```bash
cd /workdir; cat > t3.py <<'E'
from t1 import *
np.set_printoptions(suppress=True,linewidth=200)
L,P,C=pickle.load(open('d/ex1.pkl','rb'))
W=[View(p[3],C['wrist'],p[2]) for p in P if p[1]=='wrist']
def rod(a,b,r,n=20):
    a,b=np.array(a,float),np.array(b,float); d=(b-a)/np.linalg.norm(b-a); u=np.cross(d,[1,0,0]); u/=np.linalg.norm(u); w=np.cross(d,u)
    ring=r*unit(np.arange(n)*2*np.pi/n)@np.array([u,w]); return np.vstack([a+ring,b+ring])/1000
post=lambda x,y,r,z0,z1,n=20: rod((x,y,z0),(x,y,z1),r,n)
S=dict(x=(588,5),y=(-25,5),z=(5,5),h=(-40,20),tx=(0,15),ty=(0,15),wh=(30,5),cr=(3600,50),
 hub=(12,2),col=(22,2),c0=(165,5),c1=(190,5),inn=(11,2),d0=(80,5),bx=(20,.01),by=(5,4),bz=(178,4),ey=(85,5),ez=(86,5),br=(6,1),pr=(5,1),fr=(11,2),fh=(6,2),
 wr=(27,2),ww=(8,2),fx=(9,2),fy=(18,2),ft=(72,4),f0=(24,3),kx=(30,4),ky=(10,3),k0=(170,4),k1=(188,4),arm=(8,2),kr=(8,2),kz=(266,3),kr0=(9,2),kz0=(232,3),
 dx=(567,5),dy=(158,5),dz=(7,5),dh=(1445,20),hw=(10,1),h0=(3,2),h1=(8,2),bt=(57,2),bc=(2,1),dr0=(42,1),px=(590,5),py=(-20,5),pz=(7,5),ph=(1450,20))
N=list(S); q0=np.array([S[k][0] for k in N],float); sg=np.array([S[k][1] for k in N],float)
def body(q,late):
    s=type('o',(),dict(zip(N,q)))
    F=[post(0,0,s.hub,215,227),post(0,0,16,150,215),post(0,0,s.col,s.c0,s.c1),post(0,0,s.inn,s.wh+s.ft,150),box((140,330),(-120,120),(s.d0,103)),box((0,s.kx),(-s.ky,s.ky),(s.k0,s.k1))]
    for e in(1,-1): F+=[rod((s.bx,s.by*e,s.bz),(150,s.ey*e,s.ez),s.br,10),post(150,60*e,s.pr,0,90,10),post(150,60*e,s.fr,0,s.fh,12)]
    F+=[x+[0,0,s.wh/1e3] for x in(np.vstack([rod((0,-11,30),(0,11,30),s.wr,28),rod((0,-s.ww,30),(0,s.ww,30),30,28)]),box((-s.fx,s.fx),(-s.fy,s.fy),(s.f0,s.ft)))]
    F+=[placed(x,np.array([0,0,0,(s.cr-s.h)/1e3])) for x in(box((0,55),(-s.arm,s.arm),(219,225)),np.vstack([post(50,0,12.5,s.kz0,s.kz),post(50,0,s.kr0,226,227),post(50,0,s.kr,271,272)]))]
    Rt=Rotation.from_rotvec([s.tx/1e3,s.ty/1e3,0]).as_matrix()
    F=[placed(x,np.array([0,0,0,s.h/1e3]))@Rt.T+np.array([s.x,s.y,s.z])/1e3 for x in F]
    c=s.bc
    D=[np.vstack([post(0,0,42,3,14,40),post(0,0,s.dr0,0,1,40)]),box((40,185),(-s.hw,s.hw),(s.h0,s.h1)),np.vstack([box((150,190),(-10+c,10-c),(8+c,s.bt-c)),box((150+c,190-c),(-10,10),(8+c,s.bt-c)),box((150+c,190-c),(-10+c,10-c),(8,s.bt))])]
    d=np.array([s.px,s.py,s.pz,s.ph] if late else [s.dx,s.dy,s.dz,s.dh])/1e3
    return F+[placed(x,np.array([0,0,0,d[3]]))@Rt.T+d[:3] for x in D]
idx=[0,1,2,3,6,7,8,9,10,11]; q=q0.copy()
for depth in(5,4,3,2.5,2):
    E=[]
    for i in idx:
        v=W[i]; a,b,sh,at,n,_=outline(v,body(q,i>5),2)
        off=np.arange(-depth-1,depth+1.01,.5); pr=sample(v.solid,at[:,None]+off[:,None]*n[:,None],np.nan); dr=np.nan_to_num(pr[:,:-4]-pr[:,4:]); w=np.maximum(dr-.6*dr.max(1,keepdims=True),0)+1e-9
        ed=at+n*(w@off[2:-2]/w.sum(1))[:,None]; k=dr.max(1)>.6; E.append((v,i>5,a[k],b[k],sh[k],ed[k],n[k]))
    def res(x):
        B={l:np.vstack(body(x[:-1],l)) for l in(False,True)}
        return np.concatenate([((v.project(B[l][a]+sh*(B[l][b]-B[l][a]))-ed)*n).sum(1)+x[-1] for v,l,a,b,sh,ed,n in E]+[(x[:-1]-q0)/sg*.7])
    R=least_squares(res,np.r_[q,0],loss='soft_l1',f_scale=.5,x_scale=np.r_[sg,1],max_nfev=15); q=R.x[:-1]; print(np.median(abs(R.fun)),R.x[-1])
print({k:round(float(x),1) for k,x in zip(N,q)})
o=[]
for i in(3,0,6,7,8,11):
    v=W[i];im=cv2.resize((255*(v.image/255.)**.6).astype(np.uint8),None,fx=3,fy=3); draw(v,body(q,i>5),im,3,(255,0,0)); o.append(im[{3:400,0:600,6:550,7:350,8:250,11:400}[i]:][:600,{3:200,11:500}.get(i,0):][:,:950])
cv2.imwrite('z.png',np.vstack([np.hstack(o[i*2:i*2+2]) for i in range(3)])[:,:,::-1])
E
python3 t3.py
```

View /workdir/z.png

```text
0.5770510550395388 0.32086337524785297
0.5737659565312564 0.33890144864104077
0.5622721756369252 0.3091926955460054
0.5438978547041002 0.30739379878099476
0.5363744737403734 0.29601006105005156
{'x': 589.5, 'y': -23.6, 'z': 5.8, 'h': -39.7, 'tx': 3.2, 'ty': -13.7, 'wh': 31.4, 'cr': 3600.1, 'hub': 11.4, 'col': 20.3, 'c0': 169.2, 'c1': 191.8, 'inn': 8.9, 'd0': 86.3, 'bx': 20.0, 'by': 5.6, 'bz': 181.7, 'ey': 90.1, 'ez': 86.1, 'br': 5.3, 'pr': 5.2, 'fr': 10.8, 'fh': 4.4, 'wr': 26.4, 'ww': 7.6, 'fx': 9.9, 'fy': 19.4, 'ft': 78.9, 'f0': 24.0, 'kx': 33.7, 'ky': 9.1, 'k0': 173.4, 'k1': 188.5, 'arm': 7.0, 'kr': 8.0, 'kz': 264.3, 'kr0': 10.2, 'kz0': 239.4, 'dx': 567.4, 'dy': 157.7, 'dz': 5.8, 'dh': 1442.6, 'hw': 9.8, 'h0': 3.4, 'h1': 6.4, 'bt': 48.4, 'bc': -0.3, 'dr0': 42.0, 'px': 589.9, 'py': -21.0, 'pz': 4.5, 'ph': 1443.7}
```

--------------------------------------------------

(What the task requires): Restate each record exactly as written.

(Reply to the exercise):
```bash
cd /workdir; cat > t3.py <<'E'
from t1 import *
np.set_printoptions(suppress=True,linewidth=200)
L,P,C=pickle.load(open('d/ex1.pkl','rb'))
W=[View(p[3],C['wrist'],p[2]) for p in P if p[1]=='wrist']
def rod(a,b,r,n=20):
    a,b=np.array(a,float),np.array(b,float); d=(b-a)/np.linalg.norm(b-a); u=np.cross(d,[1,0,0]); u/=np.linalg.norm(u); w=np.cross(d,u)
    ring=r*unit(np.arange(n)*2*np.pi/n)@np.array([u,w]); return np.vstack([a+ring,b+ring])/1000
post=lambda x,y,r,z0,z1,n=20: rod((x,y,z0),(x,y,z1),r,n)
S=dict(x=(588,5),y=(-25,5),z=(5,5),h=(-40,20),tx=(0,15),ty=(0,15),wh=(30,5),cr=(3600,50),
 hub=(12,2),col=(22,2),c0=(165,5),c1=(190,5),inn=(11,2),d0=(80,5),bx=(20,.01),by=(5,4),bz=(178,4),ey=(85,5),ez=(86,5),br=(6,1),pr=(5,1),fr=(11,2),fh=(6,2),
 wr=(27,2),ww=(8,2),fx=(9,2),fy=(18,2),ft=(72,4),f0=(24,3),kx=(30,4),ky=(10,3),k0=(170,4),k1=(188,4),arm=(8,2),kr=(8,2),kz=(266,3),kr0=(9,2),kz0=(232,3),
 dx=(567,5),dy=(158,5),dz=(7,5),dh=(1445,20),hw=(10,1),h0=(3,2),h1=(8,2),bt=(57,2),bc=(2,1),dr0=(42,1),px=(590,5),py=(-20,5),pz=(7,5),ph=(1450,20))
N=list(S); q0=np.array([S[k][0] for k in N],float); sg=np.array([S[k][1] for k in N],float)
def body(q,late):
    s=type('o',(),dict(zip(N,q)))
    F=[post(0,0,s.hub,215,227),post(0,0,16,150,215),post(0,0,s.col,s.c0,s.c1),post(0,0,s.inn,s.wh+s.ft,150),box((140,330),(-120,120),(s.d0,103)),box((0,s.kx),(-s.ky,s.ky),(s.k0,s.k1))]
    for e in(1,-1): F+=[rod((s.bx,s.by*e,s.bz),(150,s.ey*e,s.ez),s.br,10),post(150,60*e,s.pr,0,90,10),post(150,60*e,s.fr,0,s.fh,12)]
    F+=[x+[0,0,s.wh/1e3] for x in(np.vstack([rod((0,-11,30),(0,11,30),s.wr,28),rod((0,-s.ww,30),(0,s.ww,30),30,28)]),box((-s.fx,s.fx),(-s.fy,s.fy),(s.f0,s.ft)))]
    F+=[placed(x,np.array([0,0,0,(s.cr-s.h)/1e3])) for x in(box((0,55),(-s.arm,s.arm),(219,225)),np.vstack([post(50,0,12.5,s.kz0,s.kz),post(50,0,s.kr0,226,227),post(50,0,s.kr,271,272)]))]
    Rt=Rotation.from_rotvec([s.tx/1e3,s.ty/1e3,0]).as_matrix()
    F=[placed(x,np.array([0,0,0,s.h/1e3]))@Rt.T+np.array([s.x,s.y,s.z])/1e3 for x in F]
    c=s.bc
    D=[np.vstack([post(0,0,42,3,14,40),post(0,0,s.dr0,0,1,40)]),box((40,185),(-s.hw,s.hw),(s.h0,s.h1)),np.vstack([box((150,190),(-10+c,10-c),(8+c,s.bt-c)),box((150+c,190-c),(-10,10),(8+c,s.bt-c)),box((150+c,190-c),(-10+c,10-c),(8,s.bt))])]
    d=np.array([s.px,s.py,s.pz,s.ph] if late else [s.dx,s.dy,s.dz,s.dh])/1e3
    return F+[placed(x,np.array([0,0,0,d[3]]))@Rt.T+d[:3] for x in D]
idx=[0,1,2,3,6,7,8,9,10,11]; q=q0.copy()
for depth in(5,4,3,2.5,2):
    E=[]
    for i in idx:
        v=W[i]; a,b,sh,at,n,_=outline(v,body(q,i>5),2)
        off=np.arange(-depth-1,depth+1.01,.5); pr=sample(v.solid,at[:,None]+off[:,None]*n[:,None],np.nan); dr=np.nan_to_num(pr[:,:-4]-pr[:,4:]); w=np.maximum(dr-.6*dr.max(1,keepdims=True),0)+1e-9
        ed=at+n*(w@off[2:-2]/w.sum(1))[:,None]; k=dr.max(1)>.6; E.append((v,i>5,a[k],b[k],sh[k],ed[k],n[k]))
    def res(x):
        B={l:np.vstack(body(x[:-1],l)) for l in(False,True)}
        return np.concatenate([((v.project(B[l][a]+sh*(B[l][b]-B[l][a]))-ed)*n).sum(1)+x[-1] for v,l,a,b,sh,ed,n in E]+[(x[:-1]-q0)/sg*.7])
    R=least_squares(res,np.r_[q,0],loss='soft_l1',f_scale=.5,x_scale=np.r_[sg,1],max_nfev=15); q=R.x[:-1]; print(np.median(abs(R.fun)),R.x[-1])
print({k:round(float(x),1) for k,x in zip(N,q)})
o=[]
for i in(3,0,6,7,8,11):
    v=W[i];im=cv2.resize((255*(v.image/255.)**.6).astype(np.uint8),None,fx=3,fy=3); draw(v,body(q,i>5),im,3,(255,0,0)); o.append(im[{3:400,0:600,6:550,7:350,8:250,11:400}[i]:][:600,{3:200,11:500}.get(i,0):][:,:950])
cv2.imwrite('z.png',np.vstack([np.hstack(o[i*2:i*2+2]) for i in range(3)])[:,:,::-1])
E
python3 t3.py
```

View /workdir/z.png

```text
0.5770510550395388 0.32086337524785297
0.5737659565312564 0.33890144864104077
0.5622721756369252 0.3091926955460054
0.5438978547041002 0.30739379878099476
0.5363744737403734 0.29601006105005156
{'x': 589.5, 'y': -23.6, 'z': 5.8, 'h': -39.7, 'tx': 3.2, 'ty': -13.7, 'wh': 31.4, 'cr': 3600.1, 'hub': 11.4, 'col': 20.3, 'c0': 169.2, 'c1': 191.8, 'inn': 8.9, 'd0': 86.3, 'bx': 20.0, 'by': 5.6, 'bz': 181.7, 'ey': 90.1, 'ez': 86.1, 'br': 5.3, 'pr': 5.2, 'fr': 10.8, 'fh': 4.4, 'wr': 26.4, 'ww': 7.6, 'fx': 9.9, 'fy': 19.4, 'ft': 78.9, 'f0': 24.0, 'kx': 33.7, 'ky': 9.1, 'k0': 173.4, 'k1': 188.5, 'arm': 7.0, 'kr': 8.0, 'kz': 264.3, 'kr0': 10.2, 'kz0': 239.4, 'dx': 567.4, 'dy': 157.7, 'dz': 5.8, 'dh': 1442.6, 'hw': 9.8, 'h0': 3.4, 'h1': 6.4, 'bt': 48.4, 'bc': -0.3, 'dr0': 42.0, 'px': 589.9, 'py': -21.0, 'pz': 4.5, 'ph': 1443.7}
```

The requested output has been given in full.